With a whole big garden of veggies, and a husband who does not like the flavour/texture of most of them, it is always one of my goals to find ways to make veggies more palatable for him. After all, there are only so many veggies one girl can eat on her own!
I first made a beet green gratin following a recipe I learned in this course from Nourished Kitchen. (This course was amazing and totally worth taking!) After a few tries I made a few adaptions and came up with a cheezy, creamy way to serve greens that hubby will eat (although he does tell me that it would be even better if I left out the greens…..sigh….)
I, however, loved it and will definitely make it again!
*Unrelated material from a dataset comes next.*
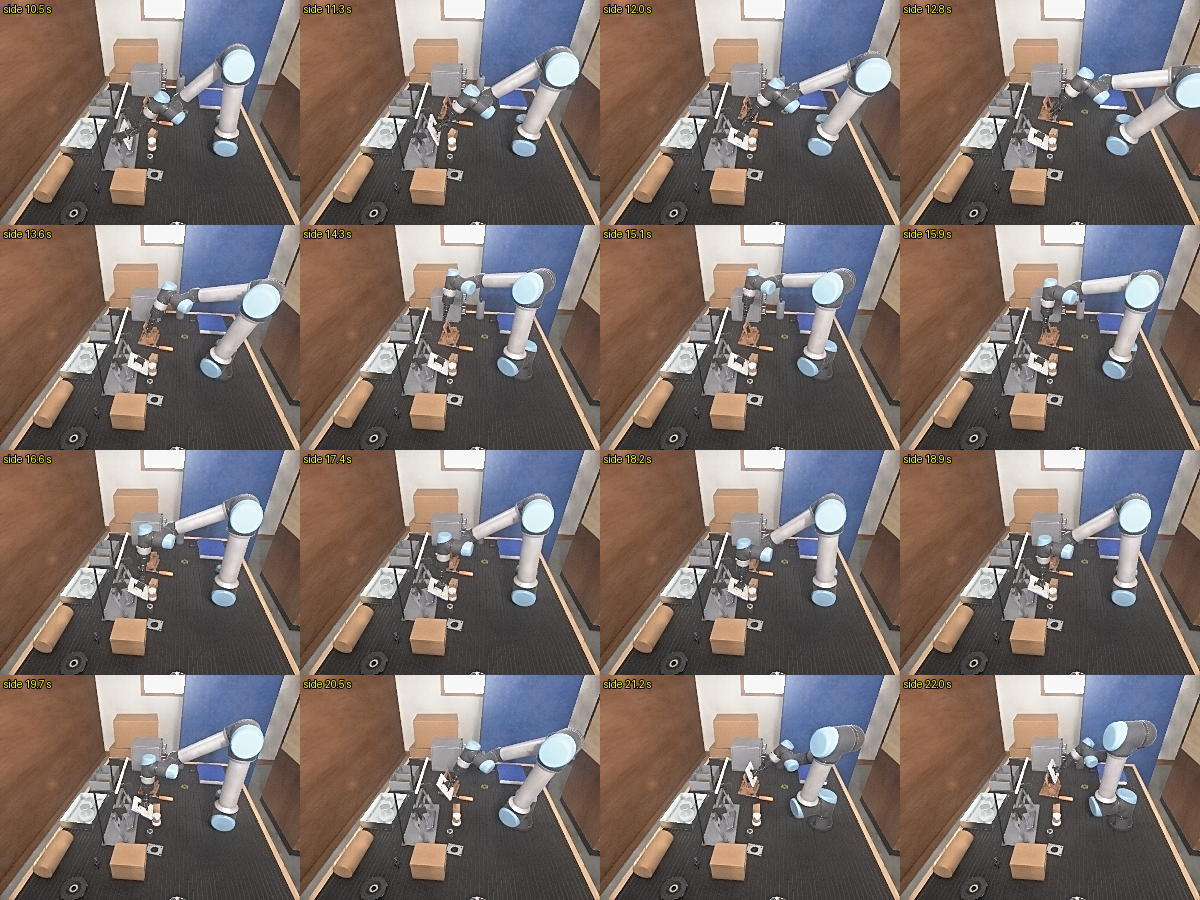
It’s great with greens from yellow and red beets and easily adaptable to any garden green.
Garden Green Gratin
Chop one whole onion finely and saute in a tablespoon or so of butter until softened. There’s no need to measure here….we’re cooking, not building a bridge. Add in the greens and some minced garlic (as much as you like, I used two cloves) and season with a little salt and pepper.
Pour over about a cup of stock (chicken or veggie), put a lid on it, and let it simmer until the greens are nice and tender.
Mix about a tablespoon of flour with a little milk to make a slurry (a smooth mixture of flour and milk without any lumps). Pour this into the pan while you stir. Pour in about a cup of milk. Stir away while it thickens.
Then add about a cup of shredded cheddar cheese (I used an old white cheddar) and stir. If it doesn’t seem thick enough to you at this point, add a little more slurry. If it’s too thick, add a little milk. (See…you don’t need those measuring spoons really….)
Then go out into your garden and pick a handful of fresh herbs (or into your fridge, or use dried if you don’t have fresh) and chop finely. I used a blend of sage, marjoram, lovage and thyme. Stir into your gratin and remove the pan from the heat.
For the topping, mix 1 cup of bread crumbs (I make my own from stale bread – or in more recent times from failed sourdough recipes!) with a few tablespoons of grated parmesan cheese, about 1/4 cup of ground nuts (I used almonds) and enough fat or oil to moisten them (I used coconut oil.)
Sprinkle the crumbs over the gratin. (If you didn’t cook your gratin in a cast iron pan you will have to transfer it to an oven-safe dish first. Just one more reason I love cast iron!) Now stick it into a 350 degree oven until it is golden and bubbly. It took about 20 minutes in my oven.